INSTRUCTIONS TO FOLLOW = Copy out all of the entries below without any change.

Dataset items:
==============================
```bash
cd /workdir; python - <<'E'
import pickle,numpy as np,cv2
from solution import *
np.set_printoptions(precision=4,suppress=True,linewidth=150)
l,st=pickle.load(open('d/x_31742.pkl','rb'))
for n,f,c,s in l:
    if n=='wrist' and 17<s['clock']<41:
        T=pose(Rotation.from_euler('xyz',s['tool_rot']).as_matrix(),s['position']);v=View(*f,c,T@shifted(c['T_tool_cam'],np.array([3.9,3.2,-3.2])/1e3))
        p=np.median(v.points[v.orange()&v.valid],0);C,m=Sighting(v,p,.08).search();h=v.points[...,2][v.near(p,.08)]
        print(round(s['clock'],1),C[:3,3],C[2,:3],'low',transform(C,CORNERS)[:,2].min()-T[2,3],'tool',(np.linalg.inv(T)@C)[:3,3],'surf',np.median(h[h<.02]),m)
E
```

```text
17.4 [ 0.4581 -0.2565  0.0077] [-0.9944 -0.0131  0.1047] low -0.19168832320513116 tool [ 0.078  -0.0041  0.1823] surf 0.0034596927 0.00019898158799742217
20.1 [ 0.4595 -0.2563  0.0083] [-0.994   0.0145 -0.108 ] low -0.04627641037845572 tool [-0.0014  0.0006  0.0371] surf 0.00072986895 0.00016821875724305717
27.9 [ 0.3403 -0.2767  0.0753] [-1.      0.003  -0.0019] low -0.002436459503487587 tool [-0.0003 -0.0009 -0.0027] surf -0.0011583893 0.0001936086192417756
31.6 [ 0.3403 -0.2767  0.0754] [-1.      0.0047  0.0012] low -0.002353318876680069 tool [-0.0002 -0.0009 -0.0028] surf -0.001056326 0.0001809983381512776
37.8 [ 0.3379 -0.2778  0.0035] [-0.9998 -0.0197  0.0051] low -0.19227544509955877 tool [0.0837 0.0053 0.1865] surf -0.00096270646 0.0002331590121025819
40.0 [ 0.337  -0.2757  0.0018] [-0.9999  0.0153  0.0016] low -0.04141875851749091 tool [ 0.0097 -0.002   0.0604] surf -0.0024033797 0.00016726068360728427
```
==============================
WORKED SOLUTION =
```bash
cd /workdir; python - <<'E'
import pickle,numpy as np,cv2
from solution import *
np.set_printoptions(precision=4,suppress=True,linewidth=150)
l,st=pickle.load(open('d/x_31742.pkl','rb'))
for n,f,c,s in l:
    if n=='wrist' and 17<s['clock']<41:
        T=pose(Rotation.from_euler('xyz',s['tool_rot']).as_matrix(),s['position']);v=View(*f,c,T@shifted(c['T_tool_cam'],np.array([3.9,3.2,-3.2])/1e3))
        p=np.median(v.points[v.orange()&v.valid],0);C,m=Sighting(v,p,.08).search();h=v.points[...,2][v.near(p,.08)]
        print(round(s['clock'],1),C[:3,3],C[2,:3],'low',transform(C,CORNERS)[:,2].min()-T[2,3],'tool',(np.linalg.inv(T)@C)[:3,3],'surf',np.median(h[h<.02]),m)
E
```

```text
17.4 [ 0.4581 -0.2565  0.0077] [-0.9944 -0.0131  0.1047] low -0.19168832320513116 tool [ 0.078  -0.0041  0.1823] surf 0.0034596927 0.00019898158799742217
20.1 [ 0.4595 -0.2563  0.0083] [-0.994   0.0145 -0.108 ] low -0.04627641037845572 tool [-0.0014  0.0006  0.0371] surf 0.00072986895 0.00016821875724305717
27.9 [ 0.3403 -0.2767  0.0753] [-1.      0.003  -0.0019] low -0.002436459503487587 tool [-0.0003 -0.0009 -0.0027] surf -0.0011583893 0.0001936086192417756
31.6 [ 0.3403 -0.2767  0.0754] [-1.      0.0047  0.0012] low -0.002353318876680069 tool [-0.0002 -0.0009 -0.0028] surf -0.001056326 0.0001809983381512776
37.8 [ 0.3379 -0.2778  0.0035] [-0.9998 -0.0197  0.0051] low -0.19227544509955877 tool [0.0837 0.0053 0.1865] surf -0.00096270646 0.0002331590121025819
40.0 [ 0.337  -0.2757  0.0018] [-0.9999  0.0153  0.0016] low -0.04141875851749091 tool [ 0.0097 -0.002   0.0604] surf -0.0024033797 0.00016726068360728427
```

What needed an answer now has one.